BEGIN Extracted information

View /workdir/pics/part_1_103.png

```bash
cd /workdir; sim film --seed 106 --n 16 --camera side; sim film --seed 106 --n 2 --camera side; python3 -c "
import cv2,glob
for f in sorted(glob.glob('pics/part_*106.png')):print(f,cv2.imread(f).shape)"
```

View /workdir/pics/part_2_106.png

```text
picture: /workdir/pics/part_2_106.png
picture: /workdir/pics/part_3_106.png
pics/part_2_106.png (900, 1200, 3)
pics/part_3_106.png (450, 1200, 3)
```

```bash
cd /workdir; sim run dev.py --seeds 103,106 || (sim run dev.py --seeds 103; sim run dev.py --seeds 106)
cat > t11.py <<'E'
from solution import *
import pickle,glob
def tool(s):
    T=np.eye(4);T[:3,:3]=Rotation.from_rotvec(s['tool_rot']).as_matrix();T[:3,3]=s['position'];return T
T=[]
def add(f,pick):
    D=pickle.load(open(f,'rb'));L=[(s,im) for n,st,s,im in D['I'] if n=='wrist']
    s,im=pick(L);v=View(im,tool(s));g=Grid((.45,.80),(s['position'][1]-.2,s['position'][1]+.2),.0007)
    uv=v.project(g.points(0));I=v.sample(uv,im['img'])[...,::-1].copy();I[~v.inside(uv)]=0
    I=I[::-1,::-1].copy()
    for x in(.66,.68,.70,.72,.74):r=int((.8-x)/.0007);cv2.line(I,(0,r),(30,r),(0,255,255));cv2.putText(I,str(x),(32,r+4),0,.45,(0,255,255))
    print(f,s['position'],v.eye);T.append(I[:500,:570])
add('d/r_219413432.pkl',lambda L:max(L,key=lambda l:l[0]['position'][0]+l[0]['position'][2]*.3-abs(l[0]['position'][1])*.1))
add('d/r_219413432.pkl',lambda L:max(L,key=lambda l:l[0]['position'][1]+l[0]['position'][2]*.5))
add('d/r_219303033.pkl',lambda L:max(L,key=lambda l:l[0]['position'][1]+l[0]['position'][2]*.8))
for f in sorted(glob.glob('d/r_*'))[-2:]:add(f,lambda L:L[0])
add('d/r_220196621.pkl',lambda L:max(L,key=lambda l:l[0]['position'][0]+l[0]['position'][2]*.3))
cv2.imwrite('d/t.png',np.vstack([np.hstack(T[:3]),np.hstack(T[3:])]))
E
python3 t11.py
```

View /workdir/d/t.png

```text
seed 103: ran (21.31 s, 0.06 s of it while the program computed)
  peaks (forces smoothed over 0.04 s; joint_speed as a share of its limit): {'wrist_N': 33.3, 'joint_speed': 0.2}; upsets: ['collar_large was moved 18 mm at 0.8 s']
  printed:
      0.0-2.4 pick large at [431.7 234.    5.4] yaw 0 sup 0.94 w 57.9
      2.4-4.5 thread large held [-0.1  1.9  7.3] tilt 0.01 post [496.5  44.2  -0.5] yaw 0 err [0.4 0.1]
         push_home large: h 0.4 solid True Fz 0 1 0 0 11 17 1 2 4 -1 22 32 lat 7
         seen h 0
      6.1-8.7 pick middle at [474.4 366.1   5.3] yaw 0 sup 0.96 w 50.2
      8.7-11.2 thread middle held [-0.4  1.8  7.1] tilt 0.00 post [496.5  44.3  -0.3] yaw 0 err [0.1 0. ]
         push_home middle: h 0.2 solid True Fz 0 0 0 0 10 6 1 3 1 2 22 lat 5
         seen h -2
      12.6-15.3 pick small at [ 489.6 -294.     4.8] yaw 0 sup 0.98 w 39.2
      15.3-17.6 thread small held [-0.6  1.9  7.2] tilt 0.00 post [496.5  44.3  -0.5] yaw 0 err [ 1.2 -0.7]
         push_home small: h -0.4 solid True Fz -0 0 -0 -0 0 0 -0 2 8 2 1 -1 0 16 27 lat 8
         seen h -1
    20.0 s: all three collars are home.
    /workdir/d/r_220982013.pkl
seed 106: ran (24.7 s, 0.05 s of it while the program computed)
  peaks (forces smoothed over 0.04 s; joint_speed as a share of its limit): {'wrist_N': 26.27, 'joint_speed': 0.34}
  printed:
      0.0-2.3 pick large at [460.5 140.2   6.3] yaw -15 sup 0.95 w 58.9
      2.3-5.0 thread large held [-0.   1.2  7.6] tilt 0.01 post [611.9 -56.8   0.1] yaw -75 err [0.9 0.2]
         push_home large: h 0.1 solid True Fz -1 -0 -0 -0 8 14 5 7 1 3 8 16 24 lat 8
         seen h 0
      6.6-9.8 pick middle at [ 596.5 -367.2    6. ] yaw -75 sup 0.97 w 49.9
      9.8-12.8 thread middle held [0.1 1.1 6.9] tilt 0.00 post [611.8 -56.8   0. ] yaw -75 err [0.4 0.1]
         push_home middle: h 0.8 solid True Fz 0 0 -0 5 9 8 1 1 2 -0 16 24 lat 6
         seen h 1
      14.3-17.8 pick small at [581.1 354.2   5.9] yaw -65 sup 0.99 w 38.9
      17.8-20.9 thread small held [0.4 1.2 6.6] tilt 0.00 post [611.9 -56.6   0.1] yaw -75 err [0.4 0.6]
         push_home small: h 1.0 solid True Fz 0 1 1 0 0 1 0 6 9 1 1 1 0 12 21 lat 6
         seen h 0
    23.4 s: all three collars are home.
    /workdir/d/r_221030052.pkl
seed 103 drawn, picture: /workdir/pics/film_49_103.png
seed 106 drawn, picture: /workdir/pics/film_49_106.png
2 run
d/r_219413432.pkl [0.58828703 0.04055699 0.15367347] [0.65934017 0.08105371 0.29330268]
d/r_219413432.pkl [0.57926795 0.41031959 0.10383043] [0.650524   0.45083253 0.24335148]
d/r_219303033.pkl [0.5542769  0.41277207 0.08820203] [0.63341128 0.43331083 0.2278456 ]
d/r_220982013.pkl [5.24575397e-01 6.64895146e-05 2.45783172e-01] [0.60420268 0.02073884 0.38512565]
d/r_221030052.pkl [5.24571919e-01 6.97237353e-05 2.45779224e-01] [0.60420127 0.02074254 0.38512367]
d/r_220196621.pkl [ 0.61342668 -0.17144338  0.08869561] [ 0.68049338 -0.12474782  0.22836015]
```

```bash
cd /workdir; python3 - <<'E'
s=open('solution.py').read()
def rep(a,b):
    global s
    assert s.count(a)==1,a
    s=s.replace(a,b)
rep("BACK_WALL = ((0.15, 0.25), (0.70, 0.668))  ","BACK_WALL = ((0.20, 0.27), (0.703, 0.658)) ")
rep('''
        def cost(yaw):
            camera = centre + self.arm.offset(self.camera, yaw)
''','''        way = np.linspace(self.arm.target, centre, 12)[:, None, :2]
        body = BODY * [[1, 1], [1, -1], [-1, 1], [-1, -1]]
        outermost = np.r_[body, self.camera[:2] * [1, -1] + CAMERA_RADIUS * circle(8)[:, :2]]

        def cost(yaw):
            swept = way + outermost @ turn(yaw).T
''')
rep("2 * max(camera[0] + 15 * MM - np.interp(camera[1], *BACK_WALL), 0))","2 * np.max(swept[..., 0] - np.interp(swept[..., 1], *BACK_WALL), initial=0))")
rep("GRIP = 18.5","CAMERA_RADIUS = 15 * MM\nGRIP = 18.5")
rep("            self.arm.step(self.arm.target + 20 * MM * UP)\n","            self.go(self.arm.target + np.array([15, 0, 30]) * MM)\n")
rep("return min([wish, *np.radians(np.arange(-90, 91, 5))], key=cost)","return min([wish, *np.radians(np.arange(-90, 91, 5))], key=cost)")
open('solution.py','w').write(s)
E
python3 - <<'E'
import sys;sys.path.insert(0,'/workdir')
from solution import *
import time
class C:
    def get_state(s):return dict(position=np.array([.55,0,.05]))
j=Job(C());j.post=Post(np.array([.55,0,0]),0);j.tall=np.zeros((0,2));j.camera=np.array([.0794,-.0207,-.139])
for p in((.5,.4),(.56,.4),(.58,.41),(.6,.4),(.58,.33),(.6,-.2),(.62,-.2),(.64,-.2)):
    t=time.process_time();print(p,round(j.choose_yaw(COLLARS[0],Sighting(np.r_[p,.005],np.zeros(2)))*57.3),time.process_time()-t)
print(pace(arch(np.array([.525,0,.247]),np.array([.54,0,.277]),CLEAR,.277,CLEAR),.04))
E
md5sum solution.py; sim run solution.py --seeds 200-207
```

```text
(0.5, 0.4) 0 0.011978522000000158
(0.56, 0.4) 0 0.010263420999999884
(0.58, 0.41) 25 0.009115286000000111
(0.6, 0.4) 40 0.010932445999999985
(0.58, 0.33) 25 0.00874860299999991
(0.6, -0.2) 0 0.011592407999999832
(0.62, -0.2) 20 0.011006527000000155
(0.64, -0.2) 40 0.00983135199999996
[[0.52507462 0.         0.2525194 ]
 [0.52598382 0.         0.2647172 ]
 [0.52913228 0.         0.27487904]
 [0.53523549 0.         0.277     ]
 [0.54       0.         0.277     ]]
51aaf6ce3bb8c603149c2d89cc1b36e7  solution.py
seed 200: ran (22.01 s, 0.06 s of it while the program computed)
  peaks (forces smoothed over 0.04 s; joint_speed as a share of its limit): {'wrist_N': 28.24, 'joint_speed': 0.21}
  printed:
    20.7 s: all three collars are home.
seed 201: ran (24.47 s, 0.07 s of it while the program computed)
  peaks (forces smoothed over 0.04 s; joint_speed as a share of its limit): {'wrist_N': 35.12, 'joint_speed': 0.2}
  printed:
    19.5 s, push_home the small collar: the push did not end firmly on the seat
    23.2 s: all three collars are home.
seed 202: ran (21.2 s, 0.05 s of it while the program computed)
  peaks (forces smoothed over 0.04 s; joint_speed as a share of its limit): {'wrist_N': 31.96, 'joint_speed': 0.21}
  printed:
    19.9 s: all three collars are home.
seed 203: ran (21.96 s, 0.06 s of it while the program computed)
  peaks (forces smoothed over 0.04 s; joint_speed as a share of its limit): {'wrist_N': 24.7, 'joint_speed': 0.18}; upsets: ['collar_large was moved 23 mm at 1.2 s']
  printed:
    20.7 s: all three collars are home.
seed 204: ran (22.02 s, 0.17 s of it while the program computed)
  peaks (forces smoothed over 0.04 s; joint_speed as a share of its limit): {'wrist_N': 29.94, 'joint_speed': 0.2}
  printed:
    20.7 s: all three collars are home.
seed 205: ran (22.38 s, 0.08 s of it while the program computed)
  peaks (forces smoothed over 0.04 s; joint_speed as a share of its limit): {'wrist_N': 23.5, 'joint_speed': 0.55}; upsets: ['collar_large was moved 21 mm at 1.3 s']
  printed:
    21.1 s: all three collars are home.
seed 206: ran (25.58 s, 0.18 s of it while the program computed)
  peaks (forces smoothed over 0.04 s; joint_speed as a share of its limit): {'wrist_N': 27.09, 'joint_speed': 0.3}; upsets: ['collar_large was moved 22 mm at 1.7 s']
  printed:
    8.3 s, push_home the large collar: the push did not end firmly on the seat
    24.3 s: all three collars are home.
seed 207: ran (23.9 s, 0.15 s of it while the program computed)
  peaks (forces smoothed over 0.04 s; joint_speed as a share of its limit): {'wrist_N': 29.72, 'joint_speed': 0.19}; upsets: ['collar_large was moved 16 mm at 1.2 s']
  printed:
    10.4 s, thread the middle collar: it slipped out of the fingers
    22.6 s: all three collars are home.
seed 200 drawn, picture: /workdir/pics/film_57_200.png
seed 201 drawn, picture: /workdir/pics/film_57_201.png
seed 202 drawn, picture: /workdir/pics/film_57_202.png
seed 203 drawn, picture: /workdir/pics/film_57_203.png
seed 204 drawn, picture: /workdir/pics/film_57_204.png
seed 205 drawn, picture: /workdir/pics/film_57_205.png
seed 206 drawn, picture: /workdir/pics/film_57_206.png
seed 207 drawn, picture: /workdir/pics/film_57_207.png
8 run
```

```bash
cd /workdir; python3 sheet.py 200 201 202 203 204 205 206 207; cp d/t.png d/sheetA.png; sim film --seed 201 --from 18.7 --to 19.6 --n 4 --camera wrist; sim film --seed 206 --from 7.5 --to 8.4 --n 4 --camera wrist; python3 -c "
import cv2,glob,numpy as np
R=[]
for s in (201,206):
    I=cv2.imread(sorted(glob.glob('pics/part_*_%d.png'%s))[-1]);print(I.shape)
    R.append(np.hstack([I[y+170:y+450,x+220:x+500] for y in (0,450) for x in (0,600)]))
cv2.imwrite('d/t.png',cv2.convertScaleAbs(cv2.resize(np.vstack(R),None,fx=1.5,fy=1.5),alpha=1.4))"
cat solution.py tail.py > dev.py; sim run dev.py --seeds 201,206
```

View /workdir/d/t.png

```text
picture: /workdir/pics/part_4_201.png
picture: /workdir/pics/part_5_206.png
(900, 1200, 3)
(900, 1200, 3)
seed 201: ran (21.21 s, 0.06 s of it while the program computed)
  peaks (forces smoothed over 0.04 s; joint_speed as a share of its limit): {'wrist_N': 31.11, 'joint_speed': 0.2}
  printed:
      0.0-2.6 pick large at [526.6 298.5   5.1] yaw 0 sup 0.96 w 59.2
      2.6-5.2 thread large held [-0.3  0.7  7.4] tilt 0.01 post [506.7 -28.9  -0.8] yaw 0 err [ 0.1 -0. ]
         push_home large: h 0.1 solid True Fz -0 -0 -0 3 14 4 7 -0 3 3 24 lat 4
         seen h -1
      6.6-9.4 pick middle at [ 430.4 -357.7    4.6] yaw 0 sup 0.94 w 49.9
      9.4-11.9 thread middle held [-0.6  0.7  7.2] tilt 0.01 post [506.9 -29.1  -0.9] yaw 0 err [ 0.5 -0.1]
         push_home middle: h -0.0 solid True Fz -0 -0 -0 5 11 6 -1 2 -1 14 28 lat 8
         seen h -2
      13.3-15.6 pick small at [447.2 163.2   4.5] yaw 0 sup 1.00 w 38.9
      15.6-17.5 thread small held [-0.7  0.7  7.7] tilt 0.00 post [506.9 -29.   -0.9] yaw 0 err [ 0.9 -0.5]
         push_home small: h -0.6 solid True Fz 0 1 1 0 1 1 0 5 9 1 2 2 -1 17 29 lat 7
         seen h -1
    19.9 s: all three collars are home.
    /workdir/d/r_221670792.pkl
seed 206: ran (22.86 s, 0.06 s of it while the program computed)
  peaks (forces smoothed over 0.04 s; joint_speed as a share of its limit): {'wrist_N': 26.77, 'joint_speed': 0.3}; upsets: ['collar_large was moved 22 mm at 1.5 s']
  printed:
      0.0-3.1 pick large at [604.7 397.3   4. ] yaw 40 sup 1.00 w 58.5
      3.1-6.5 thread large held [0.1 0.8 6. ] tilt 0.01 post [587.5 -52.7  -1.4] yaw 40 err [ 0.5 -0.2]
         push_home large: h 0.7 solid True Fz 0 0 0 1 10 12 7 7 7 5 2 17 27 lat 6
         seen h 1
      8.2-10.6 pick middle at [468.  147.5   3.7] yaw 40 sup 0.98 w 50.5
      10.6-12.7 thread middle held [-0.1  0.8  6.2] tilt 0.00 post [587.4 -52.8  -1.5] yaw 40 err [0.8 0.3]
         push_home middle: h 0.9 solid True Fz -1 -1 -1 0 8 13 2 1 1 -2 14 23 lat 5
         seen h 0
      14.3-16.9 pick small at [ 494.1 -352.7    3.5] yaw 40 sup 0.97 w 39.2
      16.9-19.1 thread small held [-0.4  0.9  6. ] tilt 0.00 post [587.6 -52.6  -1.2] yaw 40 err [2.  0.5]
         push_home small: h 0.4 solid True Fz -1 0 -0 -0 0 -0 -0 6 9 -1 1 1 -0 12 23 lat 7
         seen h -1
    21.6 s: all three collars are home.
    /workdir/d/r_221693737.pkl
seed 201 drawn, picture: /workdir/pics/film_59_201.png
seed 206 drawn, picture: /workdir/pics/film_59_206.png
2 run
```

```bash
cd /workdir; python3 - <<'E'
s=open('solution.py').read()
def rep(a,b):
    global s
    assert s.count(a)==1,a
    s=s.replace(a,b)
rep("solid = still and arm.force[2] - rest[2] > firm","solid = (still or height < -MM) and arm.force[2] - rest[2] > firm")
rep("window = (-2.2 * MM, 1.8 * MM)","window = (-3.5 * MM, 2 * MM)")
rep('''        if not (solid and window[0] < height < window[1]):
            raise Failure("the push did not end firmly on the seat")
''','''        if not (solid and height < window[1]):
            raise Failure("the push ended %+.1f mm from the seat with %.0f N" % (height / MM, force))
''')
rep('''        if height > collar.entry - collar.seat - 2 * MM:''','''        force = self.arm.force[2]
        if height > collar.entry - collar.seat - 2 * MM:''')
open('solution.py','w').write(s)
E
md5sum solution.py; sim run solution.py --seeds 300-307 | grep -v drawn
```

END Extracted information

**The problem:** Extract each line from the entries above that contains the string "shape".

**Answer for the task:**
for f in sorted(glob.glob('pics/part_*106.png')):print(f,cv2.imread(f).shape)"
    I=cv2.imread(sorted(glob.glob('pics/part_*_%d.png'%s))[-1]);print(I.shape)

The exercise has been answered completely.